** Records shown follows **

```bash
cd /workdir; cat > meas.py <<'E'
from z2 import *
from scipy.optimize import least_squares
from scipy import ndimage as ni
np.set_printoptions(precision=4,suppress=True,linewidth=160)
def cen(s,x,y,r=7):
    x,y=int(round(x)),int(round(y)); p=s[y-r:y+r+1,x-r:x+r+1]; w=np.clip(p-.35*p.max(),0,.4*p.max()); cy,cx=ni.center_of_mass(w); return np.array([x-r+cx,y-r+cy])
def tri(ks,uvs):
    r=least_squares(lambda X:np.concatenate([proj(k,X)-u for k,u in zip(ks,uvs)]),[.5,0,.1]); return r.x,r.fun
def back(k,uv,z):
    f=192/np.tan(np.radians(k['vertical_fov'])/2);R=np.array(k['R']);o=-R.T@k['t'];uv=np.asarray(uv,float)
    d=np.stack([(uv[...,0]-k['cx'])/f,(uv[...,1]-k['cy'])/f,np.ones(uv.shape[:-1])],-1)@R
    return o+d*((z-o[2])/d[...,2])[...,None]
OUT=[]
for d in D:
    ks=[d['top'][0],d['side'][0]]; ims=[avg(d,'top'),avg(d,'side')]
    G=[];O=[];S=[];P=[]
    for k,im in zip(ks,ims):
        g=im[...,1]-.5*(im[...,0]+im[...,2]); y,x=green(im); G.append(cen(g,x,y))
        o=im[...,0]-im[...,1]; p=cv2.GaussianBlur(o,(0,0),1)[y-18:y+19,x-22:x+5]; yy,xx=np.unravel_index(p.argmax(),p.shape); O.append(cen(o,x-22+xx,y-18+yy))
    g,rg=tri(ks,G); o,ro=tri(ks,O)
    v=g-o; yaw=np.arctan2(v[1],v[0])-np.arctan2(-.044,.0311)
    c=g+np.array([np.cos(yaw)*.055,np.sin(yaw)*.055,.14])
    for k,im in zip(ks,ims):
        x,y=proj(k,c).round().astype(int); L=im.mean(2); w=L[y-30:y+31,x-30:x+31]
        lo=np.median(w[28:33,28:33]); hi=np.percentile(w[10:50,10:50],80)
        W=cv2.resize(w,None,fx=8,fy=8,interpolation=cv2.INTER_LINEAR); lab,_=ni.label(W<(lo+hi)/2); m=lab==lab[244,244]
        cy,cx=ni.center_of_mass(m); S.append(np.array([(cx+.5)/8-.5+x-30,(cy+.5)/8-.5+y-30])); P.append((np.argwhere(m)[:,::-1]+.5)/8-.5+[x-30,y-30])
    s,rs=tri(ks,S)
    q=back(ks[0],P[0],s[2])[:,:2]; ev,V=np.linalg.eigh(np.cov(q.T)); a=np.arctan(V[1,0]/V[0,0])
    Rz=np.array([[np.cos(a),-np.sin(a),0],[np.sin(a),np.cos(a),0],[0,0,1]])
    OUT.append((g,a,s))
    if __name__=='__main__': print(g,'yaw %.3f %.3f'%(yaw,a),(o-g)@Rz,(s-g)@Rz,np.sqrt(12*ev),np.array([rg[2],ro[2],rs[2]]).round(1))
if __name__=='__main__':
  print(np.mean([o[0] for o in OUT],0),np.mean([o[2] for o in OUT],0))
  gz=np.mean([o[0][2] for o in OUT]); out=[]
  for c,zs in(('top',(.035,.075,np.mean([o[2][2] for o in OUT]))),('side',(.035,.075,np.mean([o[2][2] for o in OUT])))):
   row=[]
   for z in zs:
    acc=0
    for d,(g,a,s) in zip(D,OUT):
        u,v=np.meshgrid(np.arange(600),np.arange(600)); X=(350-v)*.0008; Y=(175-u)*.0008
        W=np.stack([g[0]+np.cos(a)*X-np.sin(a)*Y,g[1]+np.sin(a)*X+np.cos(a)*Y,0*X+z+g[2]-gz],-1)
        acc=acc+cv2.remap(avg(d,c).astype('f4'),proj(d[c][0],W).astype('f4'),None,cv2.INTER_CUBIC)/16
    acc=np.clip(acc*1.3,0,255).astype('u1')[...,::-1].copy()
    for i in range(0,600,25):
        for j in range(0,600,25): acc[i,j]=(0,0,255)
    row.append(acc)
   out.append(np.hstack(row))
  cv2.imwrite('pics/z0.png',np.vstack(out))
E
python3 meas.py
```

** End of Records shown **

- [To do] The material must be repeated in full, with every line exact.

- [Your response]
```bash
cd /workdir; cat > meas.py <<'E'
from z2 import *
from scipy.optimize import least_squares
from scipy import ndimage as ni
np.set_printoptions(precision=4,suppress=True,linewidth=160)
def cen(s,x,y,r=7):
    x,y=int(round(x)),int(round(y)); p=s[y-r:y+r+1,x-r:x+r+1]; w=np.clip(p-.35*p.max(),0,.4*p.max()); cy,cx=ni.center_of_mass(w); return np.array([x-r+cx,y-r+cy])
def tri(ks,uvs):
    r=least_squares(lambda X:np.concatenate([proj(k,X)-u for k,u in zip(ks,uvs)]),[.5,0,.1]); return r.x,r.fun
def back(k,uv,z):
    f=192/np.tan(np.radians(k['vertical_fov'])/2);R=np.array(k['R']);o=-R.T@k['t'];uv=np.asarray(uv,float)
    d=np.stack([(uv[...,0]-k['cx'])/f,(uv[...,1]-k['cy'])/f,np.ones(uv.shape[:-1])],-1)@R
    return o+d*((z-o[2])/d[...,2])[...,None]
OUT=[]
for d in D:
    ks=[d['top'][0],d['side'][0]]; ims=[avg(d,'top'),avg(d,'side')]
    G=[];O=[];S=[];P=[]
    for k,im in zip(ks,ims):
        g=im[...,1]-.5*(im[...,0]+im[...,2]); y,x=green(im); G.append(cen(g,x,y))
        o=im[...,0]-im[...,1]; p=cv2.GaussianBlur(o,(0,0),1)[y-18:y+19,x-22:x+5]; yy,xx=np.unravel_index(p.argmax(),p.shape); O.append(cen(o,x-22+xx,y-18+yy))
    g,rg=tri(ks,G); o,ro=tri(ks,O)
    v=g-o; yaw=np.arctan2(v[1],v[0])-np.arctan2(-.044,.0311)
    c=g+np.array([np.cos(yaw)*.055,np.sin(yaw)*.055,.14])
    for k,im in zip(ks,ims):
        x,y=proj(k,c).round().astype(int); L=im.mean(2); w=L[y-30:y+31,x-30:x+31]
        lo=np.median(w[28:33,28:33]); hi=np.percentile(w[10:50,10:50],80)
        W=cv2.resize(w,None,fx=8,fy=8,interpolation=cv2.INTER_LINEAR); lab,_=ni.label(W<(lo+hi)/2); m=lab==lab[244,244]
        cy,cx=ni.center_of_mass(m); S.append(np.array([(cx+.5)/8-.5+x-30,(cy+.5)/8-.5+y-30])); P.append((np.argwhere(m)[:,::-1]+.5)/8-.5+[x-30,y-30])
    s,rs=tri(ks,S)
    q=back(ks[0],P[0],s[2])[:,:2]; ev,V=np.linalg.eigh(np.cov(q.T)); a=np.arctan(V[1,0]/V[0,0])
    Rz=np.array([[np.cos(a),-np.sin(a),0],[np.sin(a),np.cos(a),0],[0,0,1]])
    OUT.append((g,a,s))
    if __name__=='__main__': print(g,'yaw %.3f %.3f'%(yaw,a),(o-g)@Rz,(s-g)@Rz,np.sqrt(12*ev),np.array([rg[2],ro[2],rs[2]]).round(1))
if __name__=='__main__':
  print(np.mean([o[0] for o in OUT],0),np.mean([o[2] for o in OUT],0))
  gz=np.mean([o[0][2] for o in OUT]); out=[]
  for c,zs in(('top',(.035,.075,np.mean([o[2][2] for o in OUT]))),('side',(.035,.075,np.mean([o[2][2] for o in OUT])))):
   row=[]
   for z in zs:
    acc=0
    for d,(g,a,s) in zip(D,OUT):
        u,v=np.meshgrid(np.arange(600),np.arange(600)); X=(350-v)*.0008; Y=(175-u)*.0008
        W=np.stack([g[0]+np.cos(a)*X-np.sin(a)*Y,g[1]+np.sin(a)*X+np.cos(a)*Y,0*X+z+g[2]-gz],-1)
        acc=acc+cv2.remap(avg(d,c).astype('f4'),proj(d[c][0],W).astype('f4'),None,cv2.INTER_CUBIC)/16
    acc=np.clip(acc*1.3,0,255).astype('u1')[...,::-1].copy()
    for i in range(0,600,25):
        for j in range(0,600,25): acc[i,j]=(0,0,255)
    row.append(acc)
   out.append(np.hstack(row))
  cv2.imwrite('pics/z0.png',np.vstack(out))
E
python3 meas.py
```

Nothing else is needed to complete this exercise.